Top Brazil Domestic DCM Bookrunners - By Deal Volume
2011 YTD Q1-4 2010
Bookrunner Parents Rank Deal Value $ (Proceeds) (m) No. %share Rank Deal Value $ (Proceeds) (m) No. %share
Banco Bradesco BBI SA 1 1,957 23 21.7 4 1,297 11 12.9
Itau BBA 2 1,804 15 20.0 6 871 7 8.6
Banco do Brasil SA 3 1,413 9 15.7 3 1,306 7 13.0
BTG Pactual 4 1,039 15 11.5 2 1,604 10 15.9
HSBC 5 968 17 10.7 5 1,099 12 10.9
Santander 6 844 8 9.4 1 1,719 10 17.1
Banco Votorantim SA 7 300 4 3.3 8 420 2 4.2
Citi 8 230 3 2.6 7 646 4 6.4
Deutsche Bank 9 129 2 1.4 12 97 1 1.0
Banco do Nordeste do Brasil SA 10 120 1 1.3
Total 9,031 50 100.0 10,077 33 100.0
Source: Dealogic
The agency notes that monetary policy and macro-prudential measures are beginning to be relaxed but says that such counter-cyclical policies – when combined with continuing fiscal discipline – are not a threat to the country’s upgrade. A bigger long-term threat to further future upgrades is the low level of investment. According to the ratings action report: "Investment to GDP, estimated at 19.4% for 2011, and microeconomic rigidities in many sectors hamper its ability to increase per capita real economic growth much above 3% without running the risk of creating macroeconomic imbalances. Given the public sector’s limited, though improving, fiscal flexibility, we believe that the effort to increase private sector investment will be a key challenge for Brazil."

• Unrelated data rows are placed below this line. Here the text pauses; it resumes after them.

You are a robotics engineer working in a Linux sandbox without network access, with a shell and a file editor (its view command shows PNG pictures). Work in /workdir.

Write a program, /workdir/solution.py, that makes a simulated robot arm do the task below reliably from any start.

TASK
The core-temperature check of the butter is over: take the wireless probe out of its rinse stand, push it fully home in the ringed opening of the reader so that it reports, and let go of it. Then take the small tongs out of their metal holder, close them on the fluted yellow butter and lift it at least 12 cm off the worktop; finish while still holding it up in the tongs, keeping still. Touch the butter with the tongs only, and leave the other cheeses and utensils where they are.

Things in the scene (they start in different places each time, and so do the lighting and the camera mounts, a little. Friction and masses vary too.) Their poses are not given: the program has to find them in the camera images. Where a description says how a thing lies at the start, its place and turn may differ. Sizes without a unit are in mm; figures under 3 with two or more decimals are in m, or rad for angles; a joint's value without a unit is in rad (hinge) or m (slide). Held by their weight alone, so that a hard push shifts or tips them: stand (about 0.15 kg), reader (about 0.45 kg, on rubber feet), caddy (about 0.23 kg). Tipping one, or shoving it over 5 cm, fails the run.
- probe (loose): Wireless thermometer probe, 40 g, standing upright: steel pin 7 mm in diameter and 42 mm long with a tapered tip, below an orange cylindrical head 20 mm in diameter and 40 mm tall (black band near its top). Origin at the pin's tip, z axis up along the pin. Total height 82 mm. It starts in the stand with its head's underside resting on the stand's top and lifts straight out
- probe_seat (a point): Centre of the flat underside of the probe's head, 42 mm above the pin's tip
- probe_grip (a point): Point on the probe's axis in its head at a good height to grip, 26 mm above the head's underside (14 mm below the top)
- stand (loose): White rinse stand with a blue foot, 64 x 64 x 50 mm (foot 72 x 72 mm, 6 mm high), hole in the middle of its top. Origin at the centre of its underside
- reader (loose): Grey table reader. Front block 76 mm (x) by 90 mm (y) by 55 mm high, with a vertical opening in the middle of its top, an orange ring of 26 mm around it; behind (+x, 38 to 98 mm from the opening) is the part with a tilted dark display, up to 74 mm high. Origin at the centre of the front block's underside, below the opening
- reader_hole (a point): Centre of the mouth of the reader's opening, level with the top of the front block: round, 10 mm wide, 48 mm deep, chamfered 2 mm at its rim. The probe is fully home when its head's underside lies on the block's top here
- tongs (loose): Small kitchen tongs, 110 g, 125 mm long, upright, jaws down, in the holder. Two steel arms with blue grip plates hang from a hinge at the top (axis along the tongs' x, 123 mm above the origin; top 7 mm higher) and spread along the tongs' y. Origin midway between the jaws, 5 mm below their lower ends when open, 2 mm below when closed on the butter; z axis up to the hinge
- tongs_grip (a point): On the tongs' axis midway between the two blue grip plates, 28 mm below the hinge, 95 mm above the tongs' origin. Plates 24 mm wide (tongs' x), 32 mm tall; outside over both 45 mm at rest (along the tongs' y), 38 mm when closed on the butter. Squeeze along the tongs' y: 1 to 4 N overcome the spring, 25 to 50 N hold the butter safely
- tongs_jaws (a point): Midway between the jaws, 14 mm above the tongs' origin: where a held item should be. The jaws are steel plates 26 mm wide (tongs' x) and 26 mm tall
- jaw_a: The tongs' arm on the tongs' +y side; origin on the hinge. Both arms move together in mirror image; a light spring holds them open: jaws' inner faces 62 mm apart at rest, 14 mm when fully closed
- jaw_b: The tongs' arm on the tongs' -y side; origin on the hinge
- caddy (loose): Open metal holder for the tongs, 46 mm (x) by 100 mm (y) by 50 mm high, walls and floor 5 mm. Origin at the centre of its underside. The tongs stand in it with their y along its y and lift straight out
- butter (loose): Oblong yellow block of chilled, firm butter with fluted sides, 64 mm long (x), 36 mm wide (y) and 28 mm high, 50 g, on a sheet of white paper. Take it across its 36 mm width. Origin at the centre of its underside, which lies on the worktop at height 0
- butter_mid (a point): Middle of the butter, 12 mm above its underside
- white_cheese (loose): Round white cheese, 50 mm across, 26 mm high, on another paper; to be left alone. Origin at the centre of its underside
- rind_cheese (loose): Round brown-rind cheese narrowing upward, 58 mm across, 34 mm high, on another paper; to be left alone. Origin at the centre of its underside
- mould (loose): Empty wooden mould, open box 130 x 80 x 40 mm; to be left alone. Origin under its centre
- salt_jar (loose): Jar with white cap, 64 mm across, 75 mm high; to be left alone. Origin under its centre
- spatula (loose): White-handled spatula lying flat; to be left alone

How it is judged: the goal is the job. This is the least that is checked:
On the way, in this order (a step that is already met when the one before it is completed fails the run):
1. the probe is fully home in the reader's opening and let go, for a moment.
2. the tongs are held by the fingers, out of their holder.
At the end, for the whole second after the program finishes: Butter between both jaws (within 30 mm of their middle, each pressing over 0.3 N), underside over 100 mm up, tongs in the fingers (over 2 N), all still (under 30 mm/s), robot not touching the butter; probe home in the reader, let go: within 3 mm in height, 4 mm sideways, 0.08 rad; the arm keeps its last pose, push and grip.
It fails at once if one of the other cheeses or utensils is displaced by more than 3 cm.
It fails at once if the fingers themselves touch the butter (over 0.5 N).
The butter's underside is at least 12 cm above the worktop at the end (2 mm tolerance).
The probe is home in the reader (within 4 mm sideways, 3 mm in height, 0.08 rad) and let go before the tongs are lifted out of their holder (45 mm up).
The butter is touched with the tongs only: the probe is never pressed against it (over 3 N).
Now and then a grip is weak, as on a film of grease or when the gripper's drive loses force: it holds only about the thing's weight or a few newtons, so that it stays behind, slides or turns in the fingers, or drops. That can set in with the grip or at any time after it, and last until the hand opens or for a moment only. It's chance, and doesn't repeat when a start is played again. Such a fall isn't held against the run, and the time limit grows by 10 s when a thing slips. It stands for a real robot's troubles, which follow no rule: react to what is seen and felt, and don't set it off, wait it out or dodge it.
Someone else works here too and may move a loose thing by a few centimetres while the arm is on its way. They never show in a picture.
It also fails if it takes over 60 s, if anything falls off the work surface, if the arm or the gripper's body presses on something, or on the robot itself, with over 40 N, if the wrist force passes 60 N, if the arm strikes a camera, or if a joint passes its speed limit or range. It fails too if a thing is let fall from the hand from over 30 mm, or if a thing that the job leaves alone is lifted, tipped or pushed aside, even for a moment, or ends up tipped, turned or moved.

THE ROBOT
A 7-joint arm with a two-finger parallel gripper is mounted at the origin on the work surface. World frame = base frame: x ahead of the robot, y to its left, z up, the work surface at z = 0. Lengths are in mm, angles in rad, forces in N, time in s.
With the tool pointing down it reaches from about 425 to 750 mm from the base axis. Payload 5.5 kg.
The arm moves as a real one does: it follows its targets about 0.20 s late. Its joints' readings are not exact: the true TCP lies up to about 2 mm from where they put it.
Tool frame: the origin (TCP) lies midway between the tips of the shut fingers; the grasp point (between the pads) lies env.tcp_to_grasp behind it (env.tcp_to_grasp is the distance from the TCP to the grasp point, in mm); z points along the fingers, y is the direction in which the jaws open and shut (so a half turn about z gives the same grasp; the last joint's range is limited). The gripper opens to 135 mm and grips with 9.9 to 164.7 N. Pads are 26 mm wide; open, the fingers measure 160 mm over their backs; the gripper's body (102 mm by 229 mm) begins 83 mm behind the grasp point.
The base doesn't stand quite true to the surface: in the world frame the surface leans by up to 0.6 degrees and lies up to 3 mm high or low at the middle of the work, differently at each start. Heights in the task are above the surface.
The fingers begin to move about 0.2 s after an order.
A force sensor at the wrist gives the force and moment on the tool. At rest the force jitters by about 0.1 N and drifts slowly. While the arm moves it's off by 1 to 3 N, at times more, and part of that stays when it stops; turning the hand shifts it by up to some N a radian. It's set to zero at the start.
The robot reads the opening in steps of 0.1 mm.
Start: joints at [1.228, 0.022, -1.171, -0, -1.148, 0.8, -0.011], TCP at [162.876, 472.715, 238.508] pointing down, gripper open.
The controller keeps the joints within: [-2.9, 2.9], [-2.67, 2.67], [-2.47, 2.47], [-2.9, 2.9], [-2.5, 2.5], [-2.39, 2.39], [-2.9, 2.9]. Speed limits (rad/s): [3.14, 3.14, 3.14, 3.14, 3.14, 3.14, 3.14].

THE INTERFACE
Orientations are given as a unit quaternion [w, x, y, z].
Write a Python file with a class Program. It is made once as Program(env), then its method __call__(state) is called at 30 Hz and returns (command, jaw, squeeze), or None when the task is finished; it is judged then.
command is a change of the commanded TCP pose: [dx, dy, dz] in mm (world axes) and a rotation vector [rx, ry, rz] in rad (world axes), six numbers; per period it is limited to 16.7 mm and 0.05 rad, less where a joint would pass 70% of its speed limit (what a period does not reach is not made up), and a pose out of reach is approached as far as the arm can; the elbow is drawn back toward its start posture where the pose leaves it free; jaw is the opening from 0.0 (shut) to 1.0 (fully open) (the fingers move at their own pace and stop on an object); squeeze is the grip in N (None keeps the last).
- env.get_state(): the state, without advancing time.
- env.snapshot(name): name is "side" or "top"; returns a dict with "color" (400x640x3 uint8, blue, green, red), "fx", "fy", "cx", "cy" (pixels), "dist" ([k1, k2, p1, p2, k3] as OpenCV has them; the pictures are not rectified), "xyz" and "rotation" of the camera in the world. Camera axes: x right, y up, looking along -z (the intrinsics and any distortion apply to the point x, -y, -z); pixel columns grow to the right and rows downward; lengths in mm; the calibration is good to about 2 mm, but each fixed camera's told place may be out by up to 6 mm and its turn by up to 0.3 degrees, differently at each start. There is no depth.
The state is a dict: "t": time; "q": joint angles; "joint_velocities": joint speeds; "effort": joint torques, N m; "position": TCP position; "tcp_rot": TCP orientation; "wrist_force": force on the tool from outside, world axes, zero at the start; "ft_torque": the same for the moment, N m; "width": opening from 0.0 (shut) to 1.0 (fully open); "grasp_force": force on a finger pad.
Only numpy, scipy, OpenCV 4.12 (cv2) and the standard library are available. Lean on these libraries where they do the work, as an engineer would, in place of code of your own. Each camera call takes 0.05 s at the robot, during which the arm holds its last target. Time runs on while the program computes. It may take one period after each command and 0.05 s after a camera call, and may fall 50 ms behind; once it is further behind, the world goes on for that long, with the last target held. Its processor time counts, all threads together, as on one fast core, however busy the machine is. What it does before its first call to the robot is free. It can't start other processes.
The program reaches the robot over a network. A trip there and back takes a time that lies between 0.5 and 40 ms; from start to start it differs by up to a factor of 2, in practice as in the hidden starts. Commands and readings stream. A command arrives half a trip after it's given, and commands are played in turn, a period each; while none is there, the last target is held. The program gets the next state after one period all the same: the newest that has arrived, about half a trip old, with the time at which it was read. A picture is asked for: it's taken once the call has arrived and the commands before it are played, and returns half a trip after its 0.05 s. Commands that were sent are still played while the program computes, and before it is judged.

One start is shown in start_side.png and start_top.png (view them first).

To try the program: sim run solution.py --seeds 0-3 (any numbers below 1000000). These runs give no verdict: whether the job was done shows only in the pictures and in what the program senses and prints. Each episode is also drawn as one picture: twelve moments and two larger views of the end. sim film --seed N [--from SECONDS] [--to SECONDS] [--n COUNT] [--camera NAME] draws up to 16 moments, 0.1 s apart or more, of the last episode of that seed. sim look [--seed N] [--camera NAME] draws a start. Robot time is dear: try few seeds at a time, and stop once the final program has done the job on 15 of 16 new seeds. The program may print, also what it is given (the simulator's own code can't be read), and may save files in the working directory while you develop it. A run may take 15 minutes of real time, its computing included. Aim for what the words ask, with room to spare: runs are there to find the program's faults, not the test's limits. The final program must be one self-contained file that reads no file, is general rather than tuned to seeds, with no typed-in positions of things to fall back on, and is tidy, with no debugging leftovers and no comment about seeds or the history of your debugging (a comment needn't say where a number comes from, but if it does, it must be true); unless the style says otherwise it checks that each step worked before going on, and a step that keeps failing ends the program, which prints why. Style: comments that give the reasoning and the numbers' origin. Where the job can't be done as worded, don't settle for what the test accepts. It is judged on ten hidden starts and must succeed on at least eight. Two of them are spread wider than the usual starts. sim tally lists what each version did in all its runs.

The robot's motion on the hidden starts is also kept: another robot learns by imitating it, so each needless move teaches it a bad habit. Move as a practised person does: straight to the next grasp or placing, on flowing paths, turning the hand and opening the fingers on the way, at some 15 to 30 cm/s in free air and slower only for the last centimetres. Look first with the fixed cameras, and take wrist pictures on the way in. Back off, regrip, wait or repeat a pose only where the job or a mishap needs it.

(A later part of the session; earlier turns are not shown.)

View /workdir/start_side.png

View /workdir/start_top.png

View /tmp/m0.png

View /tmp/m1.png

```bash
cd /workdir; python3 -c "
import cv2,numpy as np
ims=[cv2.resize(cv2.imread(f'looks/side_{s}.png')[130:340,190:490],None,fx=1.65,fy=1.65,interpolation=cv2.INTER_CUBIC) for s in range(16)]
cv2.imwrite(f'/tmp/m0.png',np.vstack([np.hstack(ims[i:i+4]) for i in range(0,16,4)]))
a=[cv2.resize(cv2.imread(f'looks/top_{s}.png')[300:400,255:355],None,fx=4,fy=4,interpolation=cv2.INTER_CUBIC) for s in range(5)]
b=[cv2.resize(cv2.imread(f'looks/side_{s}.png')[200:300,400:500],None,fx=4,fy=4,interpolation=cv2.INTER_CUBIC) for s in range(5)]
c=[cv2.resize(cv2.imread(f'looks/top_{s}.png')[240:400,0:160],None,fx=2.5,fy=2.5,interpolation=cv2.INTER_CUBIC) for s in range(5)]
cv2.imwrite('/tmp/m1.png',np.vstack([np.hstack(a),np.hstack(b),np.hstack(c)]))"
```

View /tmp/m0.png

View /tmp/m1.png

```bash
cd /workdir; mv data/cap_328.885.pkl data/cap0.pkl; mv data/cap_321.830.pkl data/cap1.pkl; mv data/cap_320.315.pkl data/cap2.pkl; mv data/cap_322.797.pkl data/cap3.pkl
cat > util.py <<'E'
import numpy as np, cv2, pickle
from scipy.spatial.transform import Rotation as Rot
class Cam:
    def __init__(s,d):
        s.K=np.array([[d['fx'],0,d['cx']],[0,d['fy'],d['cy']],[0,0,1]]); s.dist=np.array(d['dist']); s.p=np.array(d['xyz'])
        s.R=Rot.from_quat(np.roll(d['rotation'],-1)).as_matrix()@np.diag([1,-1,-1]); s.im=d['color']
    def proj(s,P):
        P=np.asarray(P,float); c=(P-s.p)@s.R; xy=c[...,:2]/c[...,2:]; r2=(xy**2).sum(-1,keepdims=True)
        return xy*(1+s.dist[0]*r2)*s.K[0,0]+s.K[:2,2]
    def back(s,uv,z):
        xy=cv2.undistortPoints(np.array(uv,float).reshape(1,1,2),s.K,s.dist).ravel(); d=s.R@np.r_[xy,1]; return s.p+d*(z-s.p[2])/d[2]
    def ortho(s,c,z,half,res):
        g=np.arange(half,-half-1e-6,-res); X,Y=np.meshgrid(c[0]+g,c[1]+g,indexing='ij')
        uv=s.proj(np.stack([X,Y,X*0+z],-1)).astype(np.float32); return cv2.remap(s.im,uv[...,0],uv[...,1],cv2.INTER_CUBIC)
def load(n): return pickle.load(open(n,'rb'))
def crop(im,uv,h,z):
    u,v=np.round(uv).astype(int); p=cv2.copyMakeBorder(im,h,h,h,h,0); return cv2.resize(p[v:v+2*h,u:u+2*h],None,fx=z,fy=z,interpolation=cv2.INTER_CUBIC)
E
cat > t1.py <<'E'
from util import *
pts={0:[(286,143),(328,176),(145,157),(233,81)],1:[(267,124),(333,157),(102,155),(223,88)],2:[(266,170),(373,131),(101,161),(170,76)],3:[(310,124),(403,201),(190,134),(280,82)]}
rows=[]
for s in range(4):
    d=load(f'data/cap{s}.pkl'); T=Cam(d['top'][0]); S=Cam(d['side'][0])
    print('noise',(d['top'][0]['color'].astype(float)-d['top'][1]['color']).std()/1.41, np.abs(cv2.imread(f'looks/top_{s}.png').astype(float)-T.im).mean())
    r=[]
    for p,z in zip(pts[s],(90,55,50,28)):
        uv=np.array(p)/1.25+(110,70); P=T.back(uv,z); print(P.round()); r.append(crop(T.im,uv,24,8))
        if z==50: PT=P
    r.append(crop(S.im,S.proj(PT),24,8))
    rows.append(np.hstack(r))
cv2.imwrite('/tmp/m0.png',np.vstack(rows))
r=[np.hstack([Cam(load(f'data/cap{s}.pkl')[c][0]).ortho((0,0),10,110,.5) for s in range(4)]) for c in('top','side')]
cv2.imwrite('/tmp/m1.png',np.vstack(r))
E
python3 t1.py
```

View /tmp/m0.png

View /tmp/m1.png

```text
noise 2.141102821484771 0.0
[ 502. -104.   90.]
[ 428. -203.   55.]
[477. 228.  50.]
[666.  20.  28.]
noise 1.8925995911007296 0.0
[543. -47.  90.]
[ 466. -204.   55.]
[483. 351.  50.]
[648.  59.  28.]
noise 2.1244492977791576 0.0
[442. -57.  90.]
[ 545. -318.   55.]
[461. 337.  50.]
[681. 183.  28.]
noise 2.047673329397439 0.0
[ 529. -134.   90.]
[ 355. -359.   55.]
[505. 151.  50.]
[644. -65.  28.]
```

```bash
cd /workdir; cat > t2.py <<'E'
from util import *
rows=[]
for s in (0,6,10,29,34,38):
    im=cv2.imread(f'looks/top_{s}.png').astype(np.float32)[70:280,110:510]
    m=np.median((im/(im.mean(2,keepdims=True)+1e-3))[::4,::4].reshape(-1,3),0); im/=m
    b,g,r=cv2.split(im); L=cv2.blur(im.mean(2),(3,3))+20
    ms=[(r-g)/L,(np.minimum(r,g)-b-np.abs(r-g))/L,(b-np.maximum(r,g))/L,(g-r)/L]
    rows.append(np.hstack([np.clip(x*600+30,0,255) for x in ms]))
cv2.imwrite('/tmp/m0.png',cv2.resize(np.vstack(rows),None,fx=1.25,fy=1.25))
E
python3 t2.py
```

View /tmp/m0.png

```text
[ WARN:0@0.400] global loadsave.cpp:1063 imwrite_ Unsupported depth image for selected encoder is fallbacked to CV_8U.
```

S&P’s upgrade came less than a week after the sovereign conducted a re-tap of its 30-year bonds, in a continuation of the strategy of deepening the liquidity and narrowing the pricing of its benchmark bonds to facilitate access to the international markets for the country’s leading corporates. However, it is unlikely that the pricing would have benefited from the upgrade prior to the re-tap with the market already pricing the sovereign higher than its BBB- rating would imply. Brazil actually upsized the re-tap of its 5.625% 2041s to $1 billion from a proposed $500 million after the transaction attracted a book of more than $6 billion. With little else in the market, Brazil enjoyed pricing benefits of this oversubscription, closing at 114.700 to yield 4.694% or US Treasuries plus 160 basis points, equivalent to a concession of about 10 basis points on the outstanding notes. Brazil now has $2.8 billion of 2041s and $2.1 billion of 2021s. Bank of America Merrill Lynch and Barclays managed the transaction.

Corporate deals

The sovereign’s November re-tap will only help Brazil’s corporates access the markets, although as the end of November nears the volume of Brazilian corporate paper on the international markets has been low. At the beginning of September bankers reported a pipeline of between $5 billion and $7 billion, with many corporates readying to issue. This hasn’t happened, aside from some notable transactions, as corporates with track records are, despite low treasuries, reluctant to pay the higher new issue premiums being demanded by investors. Meanwhile the market doesn’t appear to be open for issuers of high-yield credits or first-time issuers.

Top Brazil International DCM Bookrunners - By Deal Volume
2011 YTD Q1-4 2010
Bookrunner Parents Rank Deal Value $ (Proceeds) (m) No. %share Rank Deal Value $ (Proceeds) (m) No. %share
Santander 1 4,675 12 13.4 3 3,928 20 10.3
HSBC 2 3,451 15 9.9 1 4,344 22 11.3
JPMorgan 3 3,290 12 9.4 2 4,336 16 11.3
Itau BBA 4 3,042 13 8.7 5 3,706 23 9.7
Bank of America Merrill Lynch 5 2,641 14 7.6 6 3,448 18 9.0
Citi 6 2,528 8 7.2 13 835 4 2.2
Credit Suisse 7 1,838 6 5.3 8 2,069 8 5.4
Deutsche Bank 8 1,637 10 4.7 4 3,737 14 9.8
BTG Pactual 9 1,602 7 4.6 17 474 3 1.2
Banco Bradesco BBI SA 10 1,563 11 4.5 9 1,723 13 4.5
Total 34,972 55 100.0 38,320 68 100.0
Source: Dealogic

Electrobras’s transaction on 20 October showed that market volatility is stifling demand from Brazilian credits. The quasi-sovereign is rated Baa2/BBB/BBB- and had set out to raise $2.5 billion but had to lower that to $1.75 billion in a trade-off for pricing over size. Despite offering a new issue premium of between 40 and 50 basis points, pricing at par with a 5.75% coupon, the company had to downsize the deal. That a quasi-sovereign is having to cut deal sizes shows the difficulty in raising the amount of capital that creates the liquidity investors are looking for in deals out of Latin America.